As the saying goes, gratitude is a sign of a good person. It means that you recognize when people have gone out of their way to help you and that it was difficult for them. They had the choice not to go out of their way, but they chose to do it. You realize how much you depend on that choice they made, and you value it. That’s a sign that you might be willing to go out of your way for other people, too.
Gratitude, by the way, is different from appreciation. Appreciation means you simply have a sense of how much you benefited from something. Gratitude means you’ve benefited from something that people have done. You might have appreciation for the weather, appreciation for the opportunity that we have right here, right now, with a good location to practice. You can appreciate the things around you. But things don’t make choices. It’s people who make the choices. So you should be grateful to the people who arranged for this place.
To put it another way, the word gratitude in Pali, katannu, literally means that you know what was done. So when people made a choice to do something to help you and went out of their way, you should recognize that fact and have gratitude for what they did. The primary instance is, of course, your parents, but this applies to other people as well. You realize that the human race depends on people going out of their way for one another. This is what makes human life a good life to have.
If people didn’t go out of their way for one another, the Buddha would have gained awakening and then just disappeared into the Himalayan mountains. Instead, he taught for all those many years, forty-five years, walking around northern India, trying to establish this teaching that we have: not only teaching the Dhamma, trying to explain it, but also dealing with people who wanted only to argue with him.
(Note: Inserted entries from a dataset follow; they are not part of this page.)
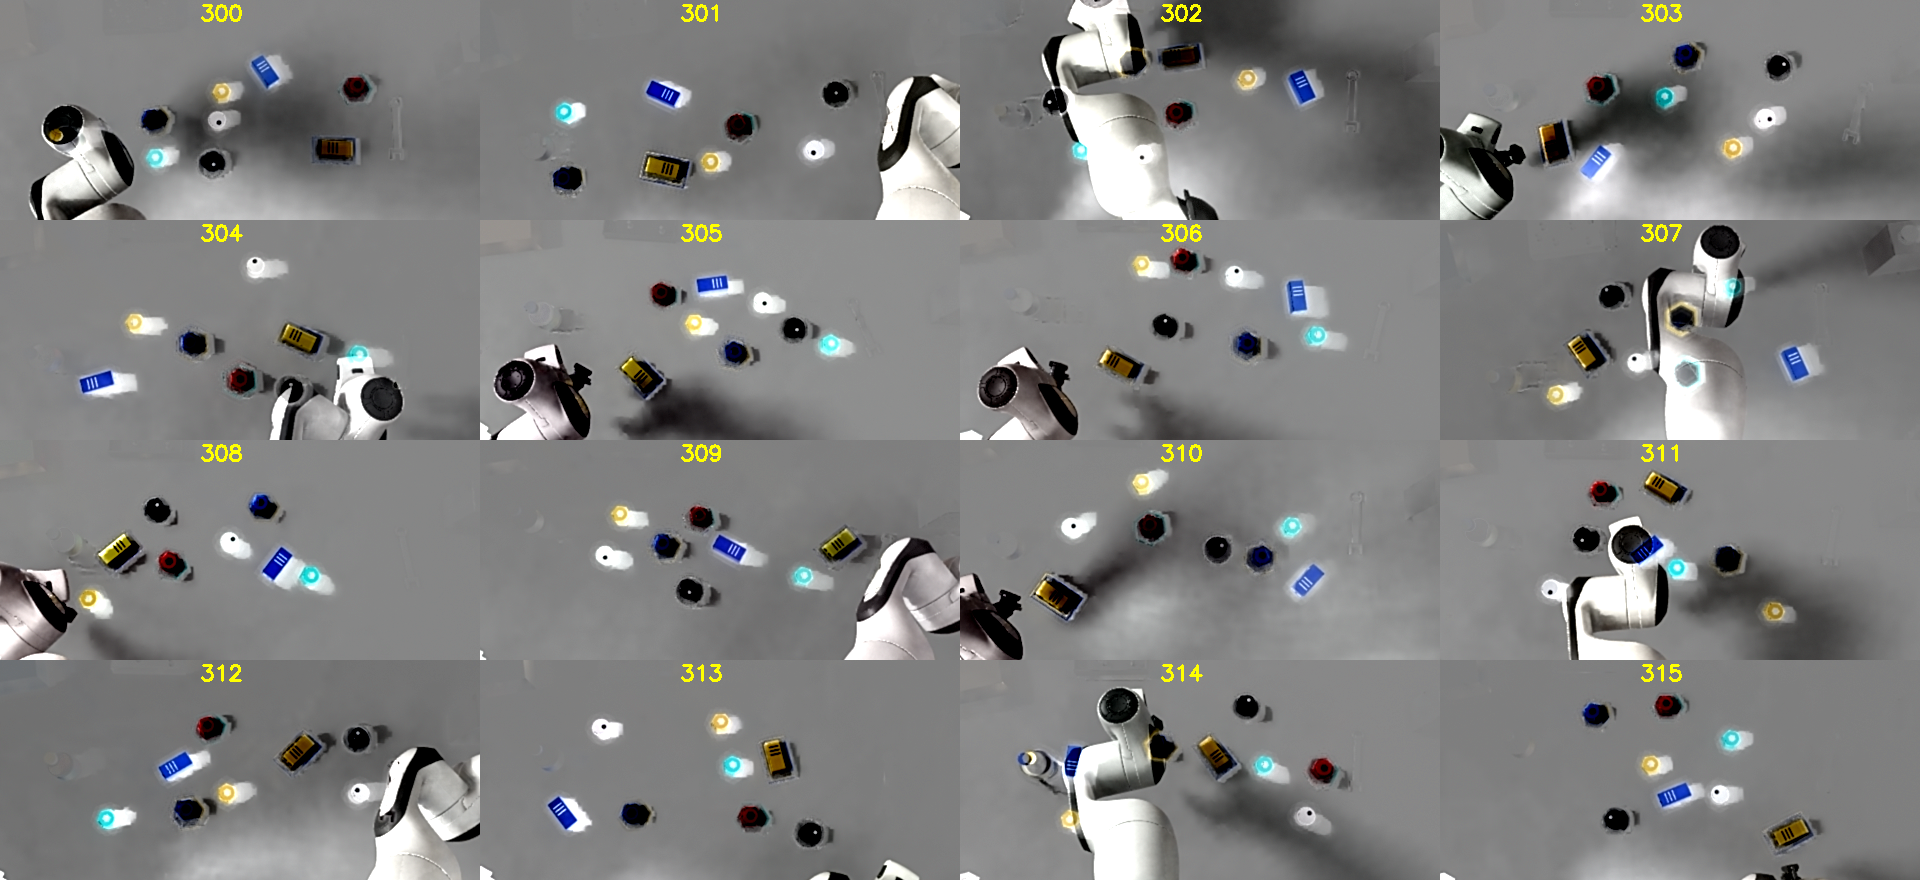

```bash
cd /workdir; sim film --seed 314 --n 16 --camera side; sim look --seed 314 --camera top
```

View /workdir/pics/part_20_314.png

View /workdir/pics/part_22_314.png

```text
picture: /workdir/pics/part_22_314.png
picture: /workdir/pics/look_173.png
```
Here he had found the way to true happiness, and people wanted to argue with him. Monks and nuns ordained with him and then did all kinds of stupid things. One of them even tried to kill him. He had to set up a huge body of rules. It wasn’t easy, but he saw that it was worth it. Nobody hired him to do it. He did it out of his own free will.
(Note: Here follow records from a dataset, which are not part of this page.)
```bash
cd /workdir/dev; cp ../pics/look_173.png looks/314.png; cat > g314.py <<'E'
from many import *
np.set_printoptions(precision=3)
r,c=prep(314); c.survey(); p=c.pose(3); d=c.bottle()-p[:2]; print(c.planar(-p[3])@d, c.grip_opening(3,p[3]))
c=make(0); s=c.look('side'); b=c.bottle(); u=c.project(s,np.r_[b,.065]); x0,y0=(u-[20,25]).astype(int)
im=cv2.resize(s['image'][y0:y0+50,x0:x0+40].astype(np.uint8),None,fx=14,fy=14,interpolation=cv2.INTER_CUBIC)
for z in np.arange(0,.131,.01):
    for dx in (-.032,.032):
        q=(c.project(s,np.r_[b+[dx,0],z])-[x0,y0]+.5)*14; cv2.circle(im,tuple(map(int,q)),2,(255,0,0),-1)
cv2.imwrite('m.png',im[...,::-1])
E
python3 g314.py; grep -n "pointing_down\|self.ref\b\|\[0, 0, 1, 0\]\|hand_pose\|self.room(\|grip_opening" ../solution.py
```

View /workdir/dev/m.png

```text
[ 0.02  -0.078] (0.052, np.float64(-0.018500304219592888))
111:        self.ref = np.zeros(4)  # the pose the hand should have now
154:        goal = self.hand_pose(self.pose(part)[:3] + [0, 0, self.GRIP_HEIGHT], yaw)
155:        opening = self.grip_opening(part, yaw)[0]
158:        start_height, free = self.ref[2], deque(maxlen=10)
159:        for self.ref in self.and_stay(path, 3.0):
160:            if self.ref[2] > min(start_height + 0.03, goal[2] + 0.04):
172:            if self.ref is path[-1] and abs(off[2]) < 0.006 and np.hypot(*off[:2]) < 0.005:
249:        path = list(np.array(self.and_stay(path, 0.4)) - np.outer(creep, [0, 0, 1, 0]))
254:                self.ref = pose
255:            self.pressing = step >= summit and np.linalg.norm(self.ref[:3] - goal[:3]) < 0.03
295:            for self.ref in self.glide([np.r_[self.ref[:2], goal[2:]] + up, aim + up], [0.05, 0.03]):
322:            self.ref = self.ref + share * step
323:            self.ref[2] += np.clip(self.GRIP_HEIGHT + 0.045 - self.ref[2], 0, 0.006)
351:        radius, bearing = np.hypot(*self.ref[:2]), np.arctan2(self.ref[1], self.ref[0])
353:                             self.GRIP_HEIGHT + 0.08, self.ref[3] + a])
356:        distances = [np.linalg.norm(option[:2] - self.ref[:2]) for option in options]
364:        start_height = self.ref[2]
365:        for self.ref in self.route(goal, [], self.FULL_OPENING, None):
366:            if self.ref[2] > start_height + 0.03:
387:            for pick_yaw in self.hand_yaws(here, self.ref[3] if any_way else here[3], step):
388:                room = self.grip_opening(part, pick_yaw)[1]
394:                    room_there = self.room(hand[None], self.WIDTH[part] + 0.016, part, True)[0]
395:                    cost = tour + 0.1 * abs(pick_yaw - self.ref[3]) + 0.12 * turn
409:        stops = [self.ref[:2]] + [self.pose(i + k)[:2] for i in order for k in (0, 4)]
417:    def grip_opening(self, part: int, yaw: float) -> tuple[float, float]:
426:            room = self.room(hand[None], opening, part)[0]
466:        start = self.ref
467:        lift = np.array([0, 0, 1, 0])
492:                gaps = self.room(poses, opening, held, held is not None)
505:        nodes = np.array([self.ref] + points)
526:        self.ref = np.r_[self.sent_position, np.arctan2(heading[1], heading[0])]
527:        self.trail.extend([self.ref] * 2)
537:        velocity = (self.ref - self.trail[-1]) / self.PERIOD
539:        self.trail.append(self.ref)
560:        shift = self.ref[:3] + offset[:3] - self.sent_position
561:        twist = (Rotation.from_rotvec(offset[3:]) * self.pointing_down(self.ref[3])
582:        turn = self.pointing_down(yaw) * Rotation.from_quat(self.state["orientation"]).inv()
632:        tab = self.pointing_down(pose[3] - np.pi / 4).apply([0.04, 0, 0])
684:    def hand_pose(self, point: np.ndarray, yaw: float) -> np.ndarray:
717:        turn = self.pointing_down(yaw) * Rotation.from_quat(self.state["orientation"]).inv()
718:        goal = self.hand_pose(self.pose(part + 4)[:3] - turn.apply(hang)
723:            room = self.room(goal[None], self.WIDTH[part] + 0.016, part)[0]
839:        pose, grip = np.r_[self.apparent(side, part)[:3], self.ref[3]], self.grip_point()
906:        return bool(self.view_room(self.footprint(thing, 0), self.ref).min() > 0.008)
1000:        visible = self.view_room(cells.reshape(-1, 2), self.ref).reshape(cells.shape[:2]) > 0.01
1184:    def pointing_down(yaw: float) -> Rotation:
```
We should have gratitude for that, and gratitude for the people who’ve passed those teachings along. We have gratitude for our parents. We want to put them in that line-up of people who benefit from the teachings, if we can. If we can’t, we repay our debt in other appropriate ways.
But when you understand what’s meant by gratitude and what your debt to your parents is, then it’s a lot easier to respond in an appropriate way. The appropriate way is to make the best use you can out of this human birth. Think of all the suffering that has been involved. You should practice the Dhamma as best you can. Ideally, you should get to the point where you have no more debts to anybody. That’s the state of the arahant. When you do that, the people who make merit with you benefit a lot, and your parents will benefit, too. Practicing the Dhamma means that you have a lot to share with your parents and with everyone else.
As the Buddha said, it’d be hard to find anybody that you might meet in this lifetime who hasn’t been a parent at one time. The debts go all around.
So repay those debts in the best way: Practice the Dhamma. And if through your practice of the Dhamma you inspire others to practice as well, so much the better. But at the very least, dedicate the merit you’ve made, the goodness you’ve done, to everyone to whom you’re indebted. The Dhamma is the best currency for repaying those debts.